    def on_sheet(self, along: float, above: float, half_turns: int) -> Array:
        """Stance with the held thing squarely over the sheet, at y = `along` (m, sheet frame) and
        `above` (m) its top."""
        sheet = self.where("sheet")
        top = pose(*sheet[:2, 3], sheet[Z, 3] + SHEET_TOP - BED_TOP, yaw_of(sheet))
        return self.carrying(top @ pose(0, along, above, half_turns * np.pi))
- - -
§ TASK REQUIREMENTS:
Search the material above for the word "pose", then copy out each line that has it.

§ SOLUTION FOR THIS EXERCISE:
        top = pose(*sheet[:2, 3], sheet[Z, 3] + SHEET_TOP - BED_TOP, yaw_of(sheet))
        return self.carrying(top @ pose(0, along, above, half_turns * np.pi))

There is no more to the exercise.